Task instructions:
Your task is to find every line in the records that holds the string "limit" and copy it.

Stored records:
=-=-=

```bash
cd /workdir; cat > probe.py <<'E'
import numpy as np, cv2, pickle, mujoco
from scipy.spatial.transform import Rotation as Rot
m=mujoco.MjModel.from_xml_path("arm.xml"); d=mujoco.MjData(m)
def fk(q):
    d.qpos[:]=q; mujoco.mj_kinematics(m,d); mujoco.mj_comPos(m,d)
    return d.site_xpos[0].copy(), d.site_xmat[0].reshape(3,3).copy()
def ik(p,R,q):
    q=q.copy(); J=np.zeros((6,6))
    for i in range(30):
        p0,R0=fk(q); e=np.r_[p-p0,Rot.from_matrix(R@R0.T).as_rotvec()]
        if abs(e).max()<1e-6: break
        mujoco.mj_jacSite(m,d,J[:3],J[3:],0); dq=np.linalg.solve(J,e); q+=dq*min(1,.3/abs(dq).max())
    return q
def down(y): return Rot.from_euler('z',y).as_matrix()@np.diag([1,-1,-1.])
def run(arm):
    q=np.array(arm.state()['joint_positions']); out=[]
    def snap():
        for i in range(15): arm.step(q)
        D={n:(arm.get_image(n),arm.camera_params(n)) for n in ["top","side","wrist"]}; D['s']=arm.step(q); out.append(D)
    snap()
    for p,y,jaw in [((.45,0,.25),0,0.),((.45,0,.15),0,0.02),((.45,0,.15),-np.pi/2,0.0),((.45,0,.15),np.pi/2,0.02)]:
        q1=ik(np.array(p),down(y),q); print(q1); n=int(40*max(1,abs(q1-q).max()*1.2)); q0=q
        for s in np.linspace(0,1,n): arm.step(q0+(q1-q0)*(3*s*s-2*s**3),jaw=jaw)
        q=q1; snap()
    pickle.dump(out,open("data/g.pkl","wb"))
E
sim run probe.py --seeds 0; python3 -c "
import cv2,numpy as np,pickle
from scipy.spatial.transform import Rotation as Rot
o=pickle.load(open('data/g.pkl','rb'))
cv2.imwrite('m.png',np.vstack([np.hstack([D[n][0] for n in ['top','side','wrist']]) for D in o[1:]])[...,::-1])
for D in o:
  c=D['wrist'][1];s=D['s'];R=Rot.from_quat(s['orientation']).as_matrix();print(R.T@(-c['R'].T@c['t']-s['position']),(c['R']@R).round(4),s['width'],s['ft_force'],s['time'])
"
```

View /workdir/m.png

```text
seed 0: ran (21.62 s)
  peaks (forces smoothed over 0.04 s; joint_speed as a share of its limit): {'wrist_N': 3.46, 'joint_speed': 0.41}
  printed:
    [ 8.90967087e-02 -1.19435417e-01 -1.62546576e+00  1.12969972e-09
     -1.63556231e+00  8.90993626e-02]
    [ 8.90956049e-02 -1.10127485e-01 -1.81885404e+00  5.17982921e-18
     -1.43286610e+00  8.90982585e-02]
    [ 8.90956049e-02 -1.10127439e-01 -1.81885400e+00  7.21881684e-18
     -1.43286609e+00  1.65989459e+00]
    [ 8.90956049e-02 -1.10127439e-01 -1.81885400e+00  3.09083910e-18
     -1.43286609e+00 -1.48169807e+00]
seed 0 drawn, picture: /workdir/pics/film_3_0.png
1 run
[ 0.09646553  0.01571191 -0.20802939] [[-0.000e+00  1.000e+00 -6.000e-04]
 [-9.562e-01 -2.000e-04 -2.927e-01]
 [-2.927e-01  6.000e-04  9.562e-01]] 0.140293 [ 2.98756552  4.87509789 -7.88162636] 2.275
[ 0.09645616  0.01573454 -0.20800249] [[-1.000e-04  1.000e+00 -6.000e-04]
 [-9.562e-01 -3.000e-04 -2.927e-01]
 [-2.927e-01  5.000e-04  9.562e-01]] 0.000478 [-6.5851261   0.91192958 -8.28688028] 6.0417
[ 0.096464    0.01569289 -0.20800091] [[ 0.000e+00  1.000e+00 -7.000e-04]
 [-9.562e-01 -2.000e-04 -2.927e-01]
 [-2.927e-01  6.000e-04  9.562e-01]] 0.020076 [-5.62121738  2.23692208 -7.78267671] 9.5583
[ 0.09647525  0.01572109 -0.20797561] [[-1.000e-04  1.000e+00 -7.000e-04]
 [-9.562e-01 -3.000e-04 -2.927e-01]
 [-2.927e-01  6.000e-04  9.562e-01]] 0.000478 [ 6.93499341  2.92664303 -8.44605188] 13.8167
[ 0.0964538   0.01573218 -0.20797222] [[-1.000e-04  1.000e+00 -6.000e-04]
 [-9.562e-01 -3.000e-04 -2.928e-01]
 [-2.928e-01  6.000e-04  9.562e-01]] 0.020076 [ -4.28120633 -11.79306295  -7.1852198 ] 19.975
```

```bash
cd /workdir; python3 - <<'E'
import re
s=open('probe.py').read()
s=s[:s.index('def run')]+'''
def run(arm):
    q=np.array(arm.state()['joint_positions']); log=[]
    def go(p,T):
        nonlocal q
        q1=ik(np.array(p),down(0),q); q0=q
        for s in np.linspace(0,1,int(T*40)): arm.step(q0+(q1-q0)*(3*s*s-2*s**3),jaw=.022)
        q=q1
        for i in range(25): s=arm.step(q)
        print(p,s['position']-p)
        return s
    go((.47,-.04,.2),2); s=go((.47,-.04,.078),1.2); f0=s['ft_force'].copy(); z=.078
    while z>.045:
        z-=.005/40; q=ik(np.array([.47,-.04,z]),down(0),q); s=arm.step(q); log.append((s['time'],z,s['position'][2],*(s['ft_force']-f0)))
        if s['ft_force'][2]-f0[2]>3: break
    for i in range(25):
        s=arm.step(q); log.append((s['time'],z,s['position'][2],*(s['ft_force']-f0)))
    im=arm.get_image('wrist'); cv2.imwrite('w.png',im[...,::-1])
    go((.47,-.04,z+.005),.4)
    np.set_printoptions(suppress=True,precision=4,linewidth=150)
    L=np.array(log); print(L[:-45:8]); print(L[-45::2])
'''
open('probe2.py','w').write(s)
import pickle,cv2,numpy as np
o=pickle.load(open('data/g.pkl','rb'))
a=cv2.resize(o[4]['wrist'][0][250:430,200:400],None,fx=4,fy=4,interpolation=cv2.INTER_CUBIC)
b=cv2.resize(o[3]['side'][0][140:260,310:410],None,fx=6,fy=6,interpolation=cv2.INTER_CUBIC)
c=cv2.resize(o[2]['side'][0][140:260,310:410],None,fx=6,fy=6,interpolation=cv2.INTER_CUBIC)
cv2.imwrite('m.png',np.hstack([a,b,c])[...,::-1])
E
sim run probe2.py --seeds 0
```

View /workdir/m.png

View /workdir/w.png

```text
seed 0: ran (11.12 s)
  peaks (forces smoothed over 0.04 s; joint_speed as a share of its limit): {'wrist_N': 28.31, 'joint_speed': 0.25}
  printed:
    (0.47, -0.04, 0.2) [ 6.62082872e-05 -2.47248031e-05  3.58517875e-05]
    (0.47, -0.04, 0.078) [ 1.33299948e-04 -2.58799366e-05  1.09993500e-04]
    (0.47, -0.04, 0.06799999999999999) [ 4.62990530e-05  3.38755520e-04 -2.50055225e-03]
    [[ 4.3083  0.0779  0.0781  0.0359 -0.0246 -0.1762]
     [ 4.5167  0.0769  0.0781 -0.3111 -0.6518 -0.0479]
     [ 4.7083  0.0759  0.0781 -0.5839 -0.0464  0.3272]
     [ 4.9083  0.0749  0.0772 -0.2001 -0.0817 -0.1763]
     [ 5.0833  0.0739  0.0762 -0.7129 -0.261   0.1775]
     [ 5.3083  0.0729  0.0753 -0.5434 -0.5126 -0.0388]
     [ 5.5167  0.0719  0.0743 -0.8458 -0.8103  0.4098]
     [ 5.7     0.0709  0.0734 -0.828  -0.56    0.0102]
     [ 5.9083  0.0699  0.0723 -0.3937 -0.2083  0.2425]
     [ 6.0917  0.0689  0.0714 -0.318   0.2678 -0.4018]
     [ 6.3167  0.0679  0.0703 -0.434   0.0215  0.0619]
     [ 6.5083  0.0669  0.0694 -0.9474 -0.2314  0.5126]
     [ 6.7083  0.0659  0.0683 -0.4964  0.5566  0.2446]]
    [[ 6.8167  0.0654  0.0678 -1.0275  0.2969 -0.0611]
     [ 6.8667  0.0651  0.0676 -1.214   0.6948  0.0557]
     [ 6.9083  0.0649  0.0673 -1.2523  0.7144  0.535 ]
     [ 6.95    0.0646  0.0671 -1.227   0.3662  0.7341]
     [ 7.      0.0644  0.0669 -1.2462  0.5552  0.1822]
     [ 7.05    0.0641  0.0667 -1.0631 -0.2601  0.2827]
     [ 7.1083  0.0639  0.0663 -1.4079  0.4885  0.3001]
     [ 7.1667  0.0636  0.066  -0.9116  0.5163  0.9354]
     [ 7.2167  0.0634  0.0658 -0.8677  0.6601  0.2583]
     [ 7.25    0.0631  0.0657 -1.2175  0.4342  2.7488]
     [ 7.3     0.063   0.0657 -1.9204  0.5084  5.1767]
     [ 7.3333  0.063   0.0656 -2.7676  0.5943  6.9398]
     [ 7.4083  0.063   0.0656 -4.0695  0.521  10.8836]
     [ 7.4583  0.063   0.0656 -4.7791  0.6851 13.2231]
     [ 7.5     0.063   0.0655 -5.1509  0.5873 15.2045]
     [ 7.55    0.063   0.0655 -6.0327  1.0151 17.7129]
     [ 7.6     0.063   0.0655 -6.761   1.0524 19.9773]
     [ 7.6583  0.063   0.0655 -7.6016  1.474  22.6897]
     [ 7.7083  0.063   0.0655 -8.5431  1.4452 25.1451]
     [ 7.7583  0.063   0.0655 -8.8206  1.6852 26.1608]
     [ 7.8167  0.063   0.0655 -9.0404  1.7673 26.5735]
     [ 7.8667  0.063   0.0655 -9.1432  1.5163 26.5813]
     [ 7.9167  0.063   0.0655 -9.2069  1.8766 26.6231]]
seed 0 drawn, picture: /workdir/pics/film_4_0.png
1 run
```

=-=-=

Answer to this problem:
  peaks (forces smoothed over 0.04 s; joint_speed as a share of its limit): {'wrist_N': 3.46, 'joint_speed': 0.41}
  peaks (forces smoothed over 0.04 s; joint_speed as a share of its limit): {'wrist_N': 28.31, 'joint_speed': 0.25}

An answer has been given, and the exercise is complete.